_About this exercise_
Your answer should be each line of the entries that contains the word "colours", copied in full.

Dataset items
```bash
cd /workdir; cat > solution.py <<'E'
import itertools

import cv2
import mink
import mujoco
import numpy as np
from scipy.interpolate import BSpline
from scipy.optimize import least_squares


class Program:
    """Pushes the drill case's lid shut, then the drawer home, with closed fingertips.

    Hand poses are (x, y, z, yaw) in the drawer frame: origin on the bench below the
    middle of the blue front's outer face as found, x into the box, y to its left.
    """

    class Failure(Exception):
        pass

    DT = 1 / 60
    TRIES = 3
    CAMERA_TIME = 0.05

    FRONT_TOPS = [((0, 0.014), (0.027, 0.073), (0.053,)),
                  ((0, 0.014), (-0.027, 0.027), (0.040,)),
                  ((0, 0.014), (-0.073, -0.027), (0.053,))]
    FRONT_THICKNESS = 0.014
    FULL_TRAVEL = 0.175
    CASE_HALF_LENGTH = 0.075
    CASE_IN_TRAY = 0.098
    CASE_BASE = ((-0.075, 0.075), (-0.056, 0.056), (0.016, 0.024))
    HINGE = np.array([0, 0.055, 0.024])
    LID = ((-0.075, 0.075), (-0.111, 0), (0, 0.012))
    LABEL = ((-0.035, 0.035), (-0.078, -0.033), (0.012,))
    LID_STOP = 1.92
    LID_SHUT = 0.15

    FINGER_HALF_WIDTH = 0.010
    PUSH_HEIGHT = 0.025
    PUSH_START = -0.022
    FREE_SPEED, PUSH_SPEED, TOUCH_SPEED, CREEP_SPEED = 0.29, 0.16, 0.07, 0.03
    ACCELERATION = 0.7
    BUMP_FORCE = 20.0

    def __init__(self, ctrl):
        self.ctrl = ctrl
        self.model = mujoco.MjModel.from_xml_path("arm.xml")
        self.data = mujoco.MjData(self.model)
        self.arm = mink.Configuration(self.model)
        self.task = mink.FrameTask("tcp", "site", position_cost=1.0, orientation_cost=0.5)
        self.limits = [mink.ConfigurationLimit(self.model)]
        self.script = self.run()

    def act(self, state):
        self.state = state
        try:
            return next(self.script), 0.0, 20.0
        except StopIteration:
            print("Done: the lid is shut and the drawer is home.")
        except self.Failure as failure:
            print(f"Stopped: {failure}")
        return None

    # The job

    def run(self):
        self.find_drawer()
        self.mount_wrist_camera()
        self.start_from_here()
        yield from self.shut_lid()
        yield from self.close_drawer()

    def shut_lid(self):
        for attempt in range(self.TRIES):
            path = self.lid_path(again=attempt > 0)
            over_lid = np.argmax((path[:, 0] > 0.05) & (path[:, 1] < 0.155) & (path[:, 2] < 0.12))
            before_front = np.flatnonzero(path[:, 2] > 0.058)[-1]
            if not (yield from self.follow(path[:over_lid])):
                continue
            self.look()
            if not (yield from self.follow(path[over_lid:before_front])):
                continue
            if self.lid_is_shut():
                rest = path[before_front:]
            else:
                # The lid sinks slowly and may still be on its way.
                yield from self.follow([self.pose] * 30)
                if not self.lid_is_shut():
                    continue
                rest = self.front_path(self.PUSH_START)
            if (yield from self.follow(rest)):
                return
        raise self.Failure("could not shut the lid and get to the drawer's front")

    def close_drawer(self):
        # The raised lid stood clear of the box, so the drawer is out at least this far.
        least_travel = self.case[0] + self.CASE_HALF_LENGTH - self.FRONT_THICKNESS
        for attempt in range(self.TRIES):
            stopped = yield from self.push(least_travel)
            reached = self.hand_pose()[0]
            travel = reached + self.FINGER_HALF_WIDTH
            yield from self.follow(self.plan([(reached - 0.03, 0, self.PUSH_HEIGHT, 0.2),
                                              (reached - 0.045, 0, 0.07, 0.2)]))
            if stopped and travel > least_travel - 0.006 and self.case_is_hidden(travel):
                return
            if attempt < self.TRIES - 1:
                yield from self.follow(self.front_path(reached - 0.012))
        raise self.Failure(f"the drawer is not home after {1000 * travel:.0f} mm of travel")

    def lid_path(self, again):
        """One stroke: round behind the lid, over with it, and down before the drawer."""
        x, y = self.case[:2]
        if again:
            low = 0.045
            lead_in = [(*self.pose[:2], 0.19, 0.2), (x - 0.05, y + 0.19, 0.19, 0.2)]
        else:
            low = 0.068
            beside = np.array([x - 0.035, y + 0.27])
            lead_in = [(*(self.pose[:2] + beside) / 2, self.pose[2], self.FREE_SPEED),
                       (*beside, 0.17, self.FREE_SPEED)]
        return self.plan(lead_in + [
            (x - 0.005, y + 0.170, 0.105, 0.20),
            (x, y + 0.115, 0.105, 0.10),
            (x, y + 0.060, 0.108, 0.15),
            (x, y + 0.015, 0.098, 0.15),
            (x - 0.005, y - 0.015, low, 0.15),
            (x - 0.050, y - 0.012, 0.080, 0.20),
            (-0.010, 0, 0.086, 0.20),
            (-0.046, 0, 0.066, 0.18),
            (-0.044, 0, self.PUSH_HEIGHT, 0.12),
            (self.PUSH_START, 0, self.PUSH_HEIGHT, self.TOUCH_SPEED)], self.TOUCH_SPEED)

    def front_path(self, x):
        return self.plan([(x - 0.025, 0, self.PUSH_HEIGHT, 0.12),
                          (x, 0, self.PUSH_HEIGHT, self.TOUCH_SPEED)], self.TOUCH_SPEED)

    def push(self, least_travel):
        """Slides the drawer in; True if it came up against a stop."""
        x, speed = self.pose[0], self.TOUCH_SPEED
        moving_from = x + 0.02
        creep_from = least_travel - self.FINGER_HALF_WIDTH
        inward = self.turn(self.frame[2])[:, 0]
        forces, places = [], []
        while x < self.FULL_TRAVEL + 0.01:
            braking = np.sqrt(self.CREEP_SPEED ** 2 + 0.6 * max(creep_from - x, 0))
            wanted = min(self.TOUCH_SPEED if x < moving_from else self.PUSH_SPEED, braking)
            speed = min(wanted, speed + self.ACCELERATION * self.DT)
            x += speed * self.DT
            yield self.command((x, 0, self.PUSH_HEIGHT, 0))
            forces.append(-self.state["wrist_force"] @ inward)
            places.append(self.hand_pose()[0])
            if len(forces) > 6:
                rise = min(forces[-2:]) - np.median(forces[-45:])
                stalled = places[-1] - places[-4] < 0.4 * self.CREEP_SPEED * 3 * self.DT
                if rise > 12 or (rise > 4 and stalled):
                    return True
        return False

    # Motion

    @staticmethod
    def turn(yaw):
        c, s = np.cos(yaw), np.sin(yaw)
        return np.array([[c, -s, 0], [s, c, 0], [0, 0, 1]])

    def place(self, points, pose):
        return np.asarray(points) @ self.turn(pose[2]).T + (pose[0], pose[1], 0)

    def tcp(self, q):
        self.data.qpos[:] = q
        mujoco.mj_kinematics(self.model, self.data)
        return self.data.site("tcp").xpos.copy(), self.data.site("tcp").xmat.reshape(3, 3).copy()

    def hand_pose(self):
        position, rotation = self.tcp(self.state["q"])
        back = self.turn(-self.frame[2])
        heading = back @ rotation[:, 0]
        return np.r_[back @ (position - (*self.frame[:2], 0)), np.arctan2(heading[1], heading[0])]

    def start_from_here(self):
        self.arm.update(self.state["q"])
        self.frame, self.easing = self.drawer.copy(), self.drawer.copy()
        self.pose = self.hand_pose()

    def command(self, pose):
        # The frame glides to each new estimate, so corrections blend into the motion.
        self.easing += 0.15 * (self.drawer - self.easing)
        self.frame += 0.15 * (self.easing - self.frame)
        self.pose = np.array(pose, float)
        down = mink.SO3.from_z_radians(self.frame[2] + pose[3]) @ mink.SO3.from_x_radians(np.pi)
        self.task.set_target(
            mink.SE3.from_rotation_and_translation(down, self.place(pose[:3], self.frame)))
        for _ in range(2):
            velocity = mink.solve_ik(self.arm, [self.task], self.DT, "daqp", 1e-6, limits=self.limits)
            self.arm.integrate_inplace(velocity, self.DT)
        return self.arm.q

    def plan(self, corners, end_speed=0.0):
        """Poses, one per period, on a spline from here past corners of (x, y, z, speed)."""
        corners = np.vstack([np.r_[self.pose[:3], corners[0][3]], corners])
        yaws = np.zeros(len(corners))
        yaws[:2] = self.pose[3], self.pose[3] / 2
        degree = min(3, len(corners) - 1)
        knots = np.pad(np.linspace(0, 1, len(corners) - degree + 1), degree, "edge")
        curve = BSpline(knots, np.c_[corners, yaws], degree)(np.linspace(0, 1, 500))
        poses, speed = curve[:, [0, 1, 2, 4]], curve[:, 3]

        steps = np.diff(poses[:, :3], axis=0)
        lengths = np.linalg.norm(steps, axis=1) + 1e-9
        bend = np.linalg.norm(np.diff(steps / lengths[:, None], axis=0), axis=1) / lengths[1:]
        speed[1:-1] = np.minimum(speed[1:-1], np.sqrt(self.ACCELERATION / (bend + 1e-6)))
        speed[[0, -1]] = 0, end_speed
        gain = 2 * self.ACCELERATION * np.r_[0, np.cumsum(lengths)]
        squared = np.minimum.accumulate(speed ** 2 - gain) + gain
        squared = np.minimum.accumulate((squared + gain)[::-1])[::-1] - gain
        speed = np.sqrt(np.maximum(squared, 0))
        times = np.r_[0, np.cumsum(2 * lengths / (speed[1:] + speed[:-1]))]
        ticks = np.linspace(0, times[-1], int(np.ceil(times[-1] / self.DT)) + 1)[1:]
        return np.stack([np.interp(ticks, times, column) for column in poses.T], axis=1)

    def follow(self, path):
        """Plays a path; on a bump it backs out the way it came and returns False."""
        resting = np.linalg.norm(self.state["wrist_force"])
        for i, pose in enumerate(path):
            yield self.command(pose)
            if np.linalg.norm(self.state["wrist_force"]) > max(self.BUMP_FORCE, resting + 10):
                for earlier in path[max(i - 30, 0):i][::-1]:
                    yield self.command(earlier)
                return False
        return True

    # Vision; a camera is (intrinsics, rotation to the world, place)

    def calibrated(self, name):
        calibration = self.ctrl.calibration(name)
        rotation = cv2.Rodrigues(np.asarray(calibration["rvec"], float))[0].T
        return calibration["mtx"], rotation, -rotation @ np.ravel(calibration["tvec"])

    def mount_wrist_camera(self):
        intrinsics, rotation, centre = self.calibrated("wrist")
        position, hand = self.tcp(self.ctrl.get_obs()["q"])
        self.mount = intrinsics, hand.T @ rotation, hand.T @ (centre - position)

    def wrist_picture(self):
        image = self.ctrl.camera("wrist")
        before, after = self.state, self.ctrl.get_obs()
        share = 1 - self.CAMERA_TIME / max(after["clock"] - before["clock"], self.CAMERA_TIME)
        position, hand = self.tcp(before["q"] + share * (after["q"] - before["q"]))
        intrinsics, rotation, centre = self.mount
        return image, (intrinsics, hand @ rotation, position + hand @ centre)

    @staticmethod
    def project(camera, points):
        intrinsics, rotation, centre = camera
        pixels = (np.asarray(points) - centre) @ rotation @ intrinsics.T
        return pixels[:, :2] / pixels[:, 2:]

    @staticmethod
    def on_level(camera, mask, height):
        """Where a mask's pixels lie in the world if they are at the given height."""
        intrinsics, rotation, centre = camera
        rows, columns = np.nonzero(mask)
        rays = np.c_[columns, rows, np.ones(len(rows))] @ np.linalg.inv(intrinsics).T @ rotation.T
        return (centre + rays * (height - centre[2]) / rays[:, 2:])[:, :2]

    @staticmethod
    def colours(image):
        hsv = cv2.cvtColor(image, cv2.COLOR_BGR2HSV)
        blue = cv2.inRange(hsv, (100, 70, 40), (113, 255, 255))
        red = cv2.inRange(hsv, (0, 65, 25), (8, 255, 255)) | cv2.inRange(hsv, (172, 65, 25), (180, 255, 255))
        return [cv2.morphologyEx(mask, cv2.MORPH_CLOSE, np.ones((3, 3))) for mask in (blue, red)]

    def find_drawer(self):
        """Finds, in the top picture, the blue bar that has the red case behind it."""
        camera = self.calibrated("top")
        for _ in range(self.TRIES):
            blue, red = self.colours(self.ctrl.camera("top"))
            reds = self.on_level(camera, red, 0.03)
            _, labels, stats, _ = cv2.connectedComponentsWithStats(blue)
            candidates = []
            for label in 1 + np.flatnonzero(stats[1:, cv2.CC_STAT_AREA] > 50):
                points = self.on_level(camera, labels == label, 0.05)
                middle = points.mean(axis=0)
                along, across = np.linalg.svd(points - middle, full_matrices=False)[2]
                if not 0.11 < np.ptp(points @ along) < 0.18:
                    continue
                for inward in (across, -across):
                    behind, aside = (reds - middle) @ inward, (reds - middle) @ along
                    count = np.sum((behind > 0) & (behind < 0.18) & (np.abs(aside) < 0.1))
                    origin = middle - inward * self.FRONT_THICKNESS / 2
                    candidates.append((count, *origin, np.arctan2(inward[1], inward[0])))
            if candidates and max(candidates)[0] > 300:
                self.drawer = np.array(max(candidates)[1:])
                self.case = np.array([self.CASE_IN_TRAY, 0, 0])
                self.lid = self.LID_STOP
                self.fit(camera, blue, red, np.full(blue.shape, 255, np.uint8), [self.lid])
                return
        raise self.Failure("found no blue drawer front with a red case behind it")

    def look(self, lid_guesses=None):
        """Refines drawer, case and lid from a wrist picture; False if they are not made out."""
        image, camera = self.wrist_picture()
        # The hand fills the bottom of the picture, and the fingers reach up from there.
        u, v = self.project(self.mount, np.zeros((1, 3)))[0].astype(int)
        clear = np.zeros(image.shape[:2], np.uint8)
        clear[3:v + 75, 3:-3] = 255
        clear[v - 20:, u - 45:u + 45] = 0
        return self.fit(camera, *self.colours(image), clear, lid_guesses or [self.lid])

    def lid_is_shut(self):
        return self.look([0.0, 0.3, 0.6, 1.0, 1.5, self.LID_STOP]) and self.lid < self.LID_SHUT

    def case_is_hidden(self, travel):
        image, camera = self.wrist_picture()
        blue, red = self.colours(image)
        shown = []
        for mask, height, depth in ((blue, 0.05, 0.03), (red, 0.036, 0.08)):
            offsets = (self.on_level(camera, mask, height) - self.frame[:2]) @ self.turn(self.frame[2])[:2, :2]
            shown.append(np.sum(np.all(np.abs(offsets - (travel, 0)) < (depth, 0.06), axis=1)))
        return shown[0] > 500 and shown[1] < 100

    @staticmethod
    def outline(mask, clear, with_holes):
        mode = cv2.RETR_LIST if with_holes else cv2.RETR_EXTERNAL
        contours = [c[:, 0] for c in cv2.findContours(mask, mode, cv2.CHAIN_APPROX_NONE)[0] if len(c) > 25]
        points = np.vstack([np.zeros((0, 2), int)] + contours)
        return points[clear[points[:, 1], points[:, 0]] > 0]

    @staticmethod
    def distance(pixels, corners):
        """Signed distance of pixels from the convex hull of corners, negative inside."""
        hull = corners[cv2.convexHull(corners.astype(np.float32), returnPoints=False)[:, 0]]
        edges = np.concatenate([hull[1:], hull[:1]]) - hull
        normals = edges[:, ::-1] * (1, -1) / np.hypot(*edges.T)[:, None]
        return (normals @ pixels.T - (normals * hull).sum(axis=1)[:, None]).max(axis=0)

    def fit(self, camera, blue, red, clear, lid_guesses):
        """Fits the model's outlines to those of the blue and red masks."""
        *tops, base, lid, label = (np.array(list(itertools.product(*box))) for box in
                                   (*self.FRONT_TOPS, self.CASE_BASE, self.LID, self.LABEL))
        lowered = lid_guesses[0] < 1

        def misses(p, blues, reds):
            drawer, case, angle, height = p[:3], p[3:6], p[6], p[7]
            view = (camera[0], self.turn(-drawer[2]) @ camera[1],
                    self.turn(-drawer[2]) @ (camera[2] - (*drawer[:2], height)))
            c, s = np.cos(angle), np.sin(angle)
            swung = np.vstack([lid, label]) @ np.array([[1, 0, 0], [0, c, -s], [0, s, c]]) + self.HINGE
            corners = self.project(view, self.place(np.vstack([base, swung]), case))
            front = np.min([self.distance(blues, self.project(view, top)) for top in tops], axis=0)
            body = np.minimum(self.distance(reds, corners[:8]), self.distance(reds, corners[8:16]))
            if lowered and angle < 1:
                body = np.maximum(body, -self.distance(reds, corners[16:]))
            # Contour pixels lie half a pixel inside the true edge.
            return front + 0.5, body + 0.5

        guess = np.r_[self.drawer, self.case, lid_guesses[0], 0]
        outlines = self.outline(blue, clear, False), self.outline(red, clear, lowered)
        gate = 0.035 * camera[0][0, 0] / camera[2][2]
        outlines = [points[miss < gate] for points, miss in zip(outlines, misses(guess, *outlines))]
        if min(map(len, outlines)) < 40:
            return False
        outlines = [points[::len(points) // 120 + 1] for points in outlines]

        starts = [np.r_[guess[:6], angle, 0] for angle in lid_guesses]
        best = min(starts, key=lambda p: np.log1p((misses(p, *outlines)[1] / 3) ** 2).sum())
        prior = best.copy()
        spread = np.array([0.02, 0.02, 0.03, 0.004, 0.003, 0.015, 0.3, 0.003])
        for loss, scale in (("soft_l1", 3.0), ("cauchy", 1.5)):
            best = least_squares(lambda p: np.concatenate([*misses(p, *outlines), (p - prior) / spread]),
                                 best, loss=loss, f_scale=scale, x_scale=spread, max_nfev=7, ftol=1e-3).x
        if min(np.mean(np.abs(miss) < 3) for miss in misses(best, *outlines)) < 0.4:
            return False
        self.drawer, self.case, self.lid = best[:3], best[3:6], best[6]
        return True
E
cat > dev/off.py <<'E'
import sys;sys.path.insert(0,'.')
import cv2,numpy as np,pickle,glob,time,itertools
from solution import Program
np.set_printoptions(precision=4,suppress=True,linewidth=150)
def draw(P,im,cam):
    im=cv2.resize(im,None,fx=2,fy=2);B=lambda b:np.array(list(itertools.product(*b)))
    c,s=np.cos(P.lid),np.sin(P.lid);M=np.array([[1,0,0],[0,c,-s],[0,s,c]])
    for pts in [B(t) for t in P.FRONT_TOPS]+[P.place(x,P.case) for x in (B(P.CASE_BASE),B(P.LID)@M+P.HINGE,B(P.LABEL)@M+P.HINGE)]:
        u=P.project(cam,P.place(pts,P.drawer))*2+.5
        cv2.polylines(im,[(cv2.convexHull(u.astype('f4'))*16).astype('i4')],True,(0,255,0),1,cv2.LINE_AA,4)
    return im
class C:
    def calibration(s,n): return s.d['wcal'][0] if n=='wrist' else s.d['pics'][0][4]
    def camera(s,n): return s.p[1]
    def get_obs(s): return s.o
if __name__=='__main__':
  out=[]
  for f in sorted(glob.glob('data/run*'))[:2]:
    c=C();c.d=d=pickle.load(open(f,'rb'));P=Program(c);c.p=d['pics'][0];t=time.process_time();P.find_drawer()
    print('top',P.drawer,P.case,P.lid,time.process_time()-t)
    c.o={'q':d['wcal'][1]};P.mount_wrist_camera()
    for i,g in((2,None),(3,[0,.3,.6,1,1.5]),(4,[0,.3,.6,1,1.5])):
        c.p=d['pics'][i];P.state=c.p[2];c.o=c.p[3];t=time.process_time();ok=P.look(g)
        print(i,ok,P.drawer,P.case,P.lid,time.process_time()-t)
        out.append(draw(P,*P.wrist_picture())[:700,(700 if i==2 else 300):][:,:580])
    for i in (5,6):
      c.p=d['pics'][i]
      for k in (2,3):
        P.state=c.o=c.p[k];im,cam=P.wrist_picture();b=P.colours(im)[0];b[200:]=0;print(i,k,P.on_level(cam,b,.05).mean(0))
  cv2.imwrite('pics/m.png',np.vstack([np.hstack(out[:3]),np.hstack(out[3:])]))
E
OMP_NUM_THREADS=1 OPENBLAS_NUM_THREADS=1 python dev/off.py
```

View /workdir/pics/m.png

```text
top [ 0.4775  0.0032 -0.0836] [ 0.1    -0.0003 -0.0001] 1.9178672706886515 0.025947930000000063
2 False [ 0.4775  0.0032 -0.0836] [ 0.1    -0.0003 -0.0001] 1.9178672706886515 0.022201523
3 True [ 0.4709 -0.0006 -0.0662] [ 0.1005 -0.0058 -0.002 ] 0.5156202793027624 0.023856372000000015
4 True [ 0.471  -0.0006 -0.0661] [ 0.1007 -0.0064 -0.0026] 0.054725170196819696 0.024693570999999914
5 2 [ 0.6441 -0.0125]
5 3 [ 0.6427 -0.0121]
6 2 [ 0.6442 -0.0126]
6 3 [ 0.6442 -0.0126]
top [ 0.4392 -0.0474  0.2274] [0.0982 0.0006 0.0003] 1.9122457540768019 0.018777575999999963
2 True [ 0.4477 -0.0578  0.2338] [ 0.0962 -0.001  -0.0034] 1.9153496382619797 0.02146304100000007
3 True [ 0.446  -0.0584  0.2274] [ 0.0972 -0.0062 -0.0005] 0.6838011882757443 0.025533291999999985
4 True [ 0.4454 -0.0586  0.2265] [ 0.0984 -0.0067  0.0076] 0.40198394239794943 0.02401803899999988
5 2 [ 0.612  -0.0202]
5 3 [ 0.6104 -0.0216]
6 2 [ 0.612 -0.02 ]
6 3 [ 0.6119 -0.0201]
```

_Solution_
    def colours(image):
            blue, red = self.colours(self.ctrl.camera("top"))
        return self.fit(camera, *self.colours(image), clear, lid_guesses or [self.lid])
        blue, red = self.colours(image)
        P.state=c.o=c.p[k];im,cam=P.wrist_picture();b=P.colours(im)[0];b[200:]=0;print(i,k,P.on_level(cam,b,.05).mean(0))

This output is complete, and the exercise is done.